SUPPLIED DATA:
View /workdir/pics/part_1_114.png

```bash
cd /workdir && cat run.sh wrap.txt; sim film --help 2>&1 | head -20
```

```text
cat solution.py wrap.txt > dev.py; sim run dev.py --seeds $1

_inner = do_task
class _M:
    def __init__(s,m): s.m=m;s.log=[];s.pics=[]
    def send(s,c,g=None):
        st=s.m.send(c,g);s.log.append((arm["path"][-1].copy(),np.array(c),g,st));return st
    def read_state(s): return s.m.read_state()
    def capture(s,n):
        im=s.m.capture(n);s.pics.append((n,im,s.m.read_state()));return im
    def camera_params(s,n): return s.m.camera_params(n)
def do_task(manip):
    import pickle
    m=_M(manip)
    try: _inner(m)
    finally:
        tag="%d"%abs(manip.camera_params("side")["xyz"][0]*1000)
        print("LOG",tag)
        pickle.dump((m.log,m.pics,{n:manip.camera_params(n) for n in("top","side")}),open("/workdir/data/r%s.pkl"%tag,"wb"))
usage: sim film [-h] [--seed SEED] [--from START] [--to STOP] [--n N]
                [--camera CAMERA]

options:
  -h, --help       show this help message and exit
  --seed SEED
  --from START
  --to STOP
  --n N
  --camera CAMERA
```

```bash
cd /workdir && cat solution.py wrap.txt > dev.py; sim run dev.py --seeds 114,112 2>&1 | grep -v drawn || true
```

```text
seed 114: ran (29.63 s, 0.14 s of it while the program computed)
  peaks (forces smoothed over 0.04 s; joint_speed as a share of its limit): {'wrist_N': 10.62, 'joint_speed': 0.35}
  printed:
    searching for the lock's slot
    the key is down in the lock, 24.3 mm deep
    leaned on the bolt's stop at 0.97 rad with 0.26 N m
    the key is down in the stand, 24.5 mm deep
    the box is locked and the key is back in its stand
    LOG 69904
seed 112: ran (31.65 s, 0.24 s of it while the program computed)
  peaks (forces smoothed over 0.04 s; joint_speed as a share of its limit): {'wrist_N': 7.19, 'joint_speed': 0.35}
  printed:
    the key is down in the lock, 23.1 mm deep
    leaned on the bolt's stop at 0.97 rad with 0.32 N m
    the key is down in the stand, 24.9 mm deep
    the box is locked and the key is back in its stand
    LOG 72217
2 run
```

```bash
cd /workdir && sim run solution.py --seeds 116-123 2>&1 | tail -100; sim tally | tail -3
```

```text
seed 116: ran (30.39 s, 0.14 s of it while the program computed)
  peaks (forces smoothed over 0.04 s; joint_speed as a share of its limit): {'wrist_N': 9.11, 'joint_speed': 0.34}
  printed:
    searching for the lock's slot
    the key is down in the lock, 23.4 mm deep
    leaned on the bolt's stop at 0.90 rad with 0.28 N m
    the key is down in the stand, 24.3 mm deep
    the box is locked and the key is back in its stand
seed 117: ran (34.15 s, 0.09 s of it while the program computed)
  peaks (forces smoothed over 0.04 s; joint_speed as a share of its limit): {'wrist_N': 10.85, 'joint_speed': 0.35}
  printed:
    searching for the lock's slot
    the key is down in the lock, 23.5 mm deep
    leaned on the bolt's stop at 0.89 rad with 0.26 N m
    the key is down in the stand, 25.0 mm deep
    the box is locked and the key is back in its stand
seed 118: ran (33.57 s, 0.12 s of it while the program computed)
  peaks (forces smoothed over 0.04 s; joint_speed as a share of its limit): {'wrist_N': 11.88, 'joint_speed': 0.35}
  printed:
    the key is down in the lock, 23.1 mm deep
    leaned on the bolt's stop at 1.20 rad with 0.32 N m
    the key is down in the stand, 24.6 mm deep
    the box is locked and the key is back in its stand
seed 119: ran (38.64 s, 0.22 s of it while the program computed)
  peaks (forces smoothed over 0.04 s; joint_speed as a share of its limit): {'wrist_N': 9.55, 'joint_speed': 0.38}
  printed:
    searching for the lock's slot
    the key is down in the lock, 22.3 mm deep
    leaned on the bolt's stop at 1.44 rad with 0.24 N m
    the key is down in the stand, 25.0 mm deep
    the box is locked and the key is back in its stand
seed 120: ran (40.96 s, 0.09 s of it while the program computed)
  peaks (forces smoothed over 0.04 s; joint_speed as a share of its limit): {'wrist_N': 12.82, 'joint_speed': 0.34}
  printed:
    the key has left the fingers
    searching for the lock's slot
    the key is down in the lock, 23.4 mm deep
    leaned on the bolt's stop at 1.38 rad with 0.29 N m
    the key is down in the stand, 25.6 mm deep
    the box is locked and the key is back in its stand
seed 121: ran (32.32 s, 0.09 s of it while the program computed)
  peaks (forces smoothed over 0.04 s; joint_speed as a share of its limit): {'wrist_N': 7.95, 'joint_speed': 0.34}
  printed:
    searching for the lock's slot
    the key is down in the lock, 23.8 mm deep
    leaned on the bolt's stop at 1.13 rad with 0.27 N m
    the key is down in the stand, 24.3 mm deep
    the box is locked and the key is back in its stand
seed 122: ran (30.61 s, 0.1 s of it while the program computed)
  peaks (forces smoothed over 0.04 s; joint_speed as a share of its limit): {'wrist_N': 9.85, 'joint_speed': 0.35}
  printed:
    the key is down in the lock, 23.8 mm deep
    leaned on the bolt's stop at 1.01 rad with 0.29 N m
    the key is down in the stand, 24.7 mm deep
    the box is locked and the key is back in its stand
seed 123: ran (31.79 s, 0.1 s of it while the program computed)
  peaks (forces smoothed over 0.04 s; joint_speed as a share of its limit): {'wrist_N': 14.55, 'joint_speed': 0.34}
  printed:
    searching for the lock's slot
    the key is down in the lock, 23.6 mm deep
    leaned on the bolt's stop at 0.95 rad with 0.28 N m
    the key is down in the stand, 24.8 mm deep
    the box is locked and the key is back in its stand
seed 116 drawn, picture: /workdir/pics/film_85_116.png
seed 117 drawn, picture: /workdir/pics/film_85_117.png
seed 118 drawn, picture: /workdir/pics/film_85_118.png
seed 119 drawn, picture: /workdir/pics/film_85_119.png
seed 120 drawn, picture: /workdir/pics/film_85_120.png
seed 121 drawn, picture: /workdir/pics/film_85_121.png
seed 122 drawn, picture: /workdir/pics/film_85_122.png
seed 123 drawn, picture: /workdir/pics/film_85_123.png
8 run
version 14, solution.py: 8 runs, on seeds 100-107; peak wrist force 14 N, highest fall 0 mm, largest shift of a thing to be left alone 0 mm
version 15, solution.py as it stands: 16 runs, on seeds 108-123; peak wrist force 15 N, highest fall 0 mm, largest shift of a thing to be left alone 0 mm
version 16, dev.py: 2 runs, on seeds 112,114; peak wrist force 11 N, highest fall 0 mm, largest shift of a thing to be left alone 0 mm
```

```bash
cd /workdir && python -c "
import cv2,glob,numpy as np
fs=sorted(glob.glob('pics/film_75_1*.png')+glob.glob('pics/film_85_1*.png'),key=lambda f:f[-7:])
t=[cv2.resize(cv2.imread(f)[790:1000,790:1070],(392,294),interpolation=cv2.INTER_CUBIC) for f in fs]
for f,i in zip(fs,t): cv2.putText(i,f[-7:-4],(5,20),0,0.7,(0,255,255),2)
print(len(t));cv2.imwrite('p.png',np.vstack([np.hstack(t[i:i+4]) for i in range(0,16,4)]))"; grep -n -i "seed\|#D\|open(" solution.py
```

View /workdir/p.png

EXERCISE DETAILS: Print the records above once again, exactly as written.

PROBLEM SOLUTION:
View /workdir/pics/part_1_114.png

```bash
cd /workdir && cat run.sh wrap.txt; sim film --help 2>&1 | head -20
```

```text
cat solution.py wrap.txt > dev.py; sim run dev.py --seeds $1

_inner = do_task
class _M:
    def __init__(s,m): s.m=m;s.log=[];s.pics=[]
    def send(s,c,g=None):
        st=s.m.send(c,g);s.log.append((arm["path"][-1].copy(),np.array(c),g,st));return st
    def read_state(s): return s.m.read_state()
    def capture(s,n):
        im=s.m.capture(n);s.pics.append((n,im,s.m.read_state()));return im
    def camera_params(s,n): return s.m.camera_params(n)
def do_task(manip):
    import pickle
    m=_M(manip)
    try: _inner(m)
    finally:
        tag="%d"%abs(manip.camera_params("side")["xyz"][0]*1000)
        print("LOG",tag)
        pickle.dump((m.log,m.pics,{n:manip.camera_params(n) for n in("top","side")}),open("/workdir/data/r%s.pkl"%tag,"wb"))
usage: sim film [-h] [--seed SEED] [--from START] [--to STOP] [--n N]
                [--camera CAMERA]

options:
  -h, --help       show this help message and exit
  --seed SEED
  --from START
  --to STOP
  --n N
  --camera CAMERA
```

```bash
cd /workdir && cat solution.py wrap.txt > dev.py; sim run dev.py --seeds 114,112 2>&1 | grep -v drawn || true
```

```text
seed 114: ran (29.63 s, 0.14 s of it while the program computed)
  peaks (forces smoothed over 0.04 s; joint_speed as a share of its limit): {'wrist_N': 10.62, 'joint_speed': 0.35}
  printed:
    searching for the lock's slot
    the key is down in the lock, 24.3 mm deep
    leaned on the bolt's stop at 0.97 rad with 0.26 N m
    the key is down in the stand, 24.5 mm deep
    the box is locked and the key is back in its stand
    LOG 69904
seed 112: ran (31.65 s, 0.24 s of it while the program computed)
  peaks (forces smoothed over 0.04 s; joint_speed as a share of its limit): {'wrist_N': 7.19, 'joint_speed': 0.35}
  printed:
    the key is down in the lock, 23.1 mm deep
    leaned on the bolt's stop at 0.97 rad with 0.32 N m
    the key is down in the stand, 24.9 mm deep
    the box is locked and the key is back in its stand
    LOG 72217
2 run
```

```bash
cd /workdir && sim run solution.py --seeds 116-123 2>&1 | tail -100; sim tally | tail -3
```

```text
seed 116: ran (30.39 s, 0.14 s of it while the program computed)
  peaks (forces smoothed over 0.04 s; joint_speed as a share of its limit): {'wrist_N': 9.11, 'joint_speed': 0.34}
  printed:
    searching for the lock's slot
    the key is down in the lock, 23.4 mm deep
    leaned on the bolt's stop at 0.90 rad with 0.28 N m
    the key is down in the stand, 24.3 mm deep
    the box is locked and the key is back in its stand
seed 117: ran (34.15 s, 0.09 s of it while the program computed)
  peaks (forces smoothed over 0.04 s; joint_speed as a share of its limit): {'wrist_N': 10.85, 'joint_speed': 0.35}
  printed:
    searching for the lock's slot
    the key is down in the lock, 23.5 mm deep
    leaned on the bolt's stop at 0.89 rad with 0.26 N m
    the key is down in the stand, 25.0 mm deep
    the box is locked and the key is back in its stand
seed 118: ran (33.57 s, 0.12 s of it while the program computed)
  peaks (forces smoothed over 0.04 s; joint_speed as a share of its limit): {'wrist_N': 11.88, 'joint_speed': 0.35}
  printed:
    the key is down in the lock, 23.1 mm deep
    leaned on the bolt's stop at 1.20 rad with 0.32 N m
    the key is down in the stand, 24.6 mm deep
    the box is locked and the key is back in its stand
seed 119: ran (38.64 s, 0.22 s of it while the program computed)
  peaks (forces smoothed over 0.04 s; joint_speed as a share of its limit): {'wrist_N': 9.55, 'joint_speed': 0.38}
  printed:
    searching for the lock's slot
    the key is down in the lock, 22.3 mm deep
    leaned on the bolt's stop at 1.44 rad with 0.24 N m
    the key is down in the stand, 25.0 mm deep
    the box is locked and the key is back in its stand
seed 120: ran (40.96 s, 0.09 s of it while the program computed)
  peaks (forces smoothed over 0.04 s; joint_speed as a share of its limit): {'wrist_N': 12.82, 'joint_speed': 0.34}
  printed:
    the key has left the fingers
    searching for the lock's slot
    the key is down in the lock, 23.4 mm deep
    leaned on the bolt's stop at 1.38 rad with 0.29 N m
    the key is down in the stand, 25.6 mm deep
    the box is locked and the key is back in its stand
seed 121: ran (32.32 s, 0.09 s of it while the program computed)
  peaks (forces smoothed over 0.04 s; joint_speed as a share of its limit): {'wrist_N': 7.95, 'joint_speed': 0.34}
  printed:
    searching for the lock's slot
    the key is down in the lock, 23.8 mm deep
    leaned on the bolt's stop at 1.13 rad with 0.27 N m
    the key is down in the stand, 24.3 mm deep
    the box is locked and the key is back in its stand
seed 122: ran (30.61 s, 0.1 s of it while the program computed)
  peaks (forces smoothed over 0.04 s; joint_speed as a share of its limit): {'wrist_N': 9.85, 'joint_speed': 0.35}
  printed:
    the key is down in the lock, 23.8 mm deep
    leaned on the bolt's stop at 1.01 rad with 0.29 N m
    the key is down in the stand, 24.7 mm deep
    the box is locked and the key is back in its stand
seed 123: ran (31.79 s, 0.1 s of it while the program computed)
  peaks (forces smoothed over 0.04 s; joint_speed as a share of its limit): {'wrist_N': 14.55, 'joint_speed': 0.34}
  printed:
    searching for the lock's slot
    the key is down in the lock, 23.6 mm deep
    leaned on the bolt's stop at 0.95 rad with 0.28 N m
    the key is down in the stand, 24.8 mm deep
    the box is locked and the key is back in its stand
seed 116 drawn, picture: /workdir/pics/film_85_116.png
seed 117 drawn, picture: /workdir/pics/film_85_117.png
seed 118 drawn, picture: /workdir/pics/film_85_118.png
seed 119 drawn, picture: /workdir/pics/film_85_119.png
seed 120 drawn, picture: /workdir/pics/film_85_120.png
seed 121 drawn, picture: /workdir/pics/film_85_121.png
seed 122 drawn, picture: /workdir/pics/film_85_122.png
seed 123 drawn, picture: /workdir/pics/film_85_123.png
8 run
version 14, solution.py: 8 runs, on seeds 100-107; peak wrist force 14 N, highest fall 0 mm, largest shift of a thing to be left alone 0 mm
version 15, solution.py as it stands: 16 runs, on seeds 108-123; peak wrist force 15 N, highest fall 0 mm, largest shift of a thing to be left alone 0 mm
version 16, dev.py: 2 runs, on seeds 112,114; peak wrist force 11 N, highest fall 0 mm, largest shift of a thing to be left alone 0 mm
```

```bash
cd /workdir && python -c "
import cv2,glob,numpy as np
fs=sorted(glob.glob('pics/film_75_1*.png')+glob.glob('pics/film_85_1*.png'),key=lambda f:f[-7:])
t=[cv2.resize(cv2.imread(f)[790:1000,790:1070],(392,294),interpolation=cv2.INTER_CUBIC) for f in fs]
for f,i in zip(fs,t): cv2.putText(i,f[-7:-4],(5,20),0,0.7,(0,255,255),2)
print(len(t));cv2.imwrite('p.png',np.vstack([np.hstack(t[i:i+4]) for i in range(0,16,4)]))"; grep -n -i "seed\|#D\|open(" solution.py
```

View /workdir/p.png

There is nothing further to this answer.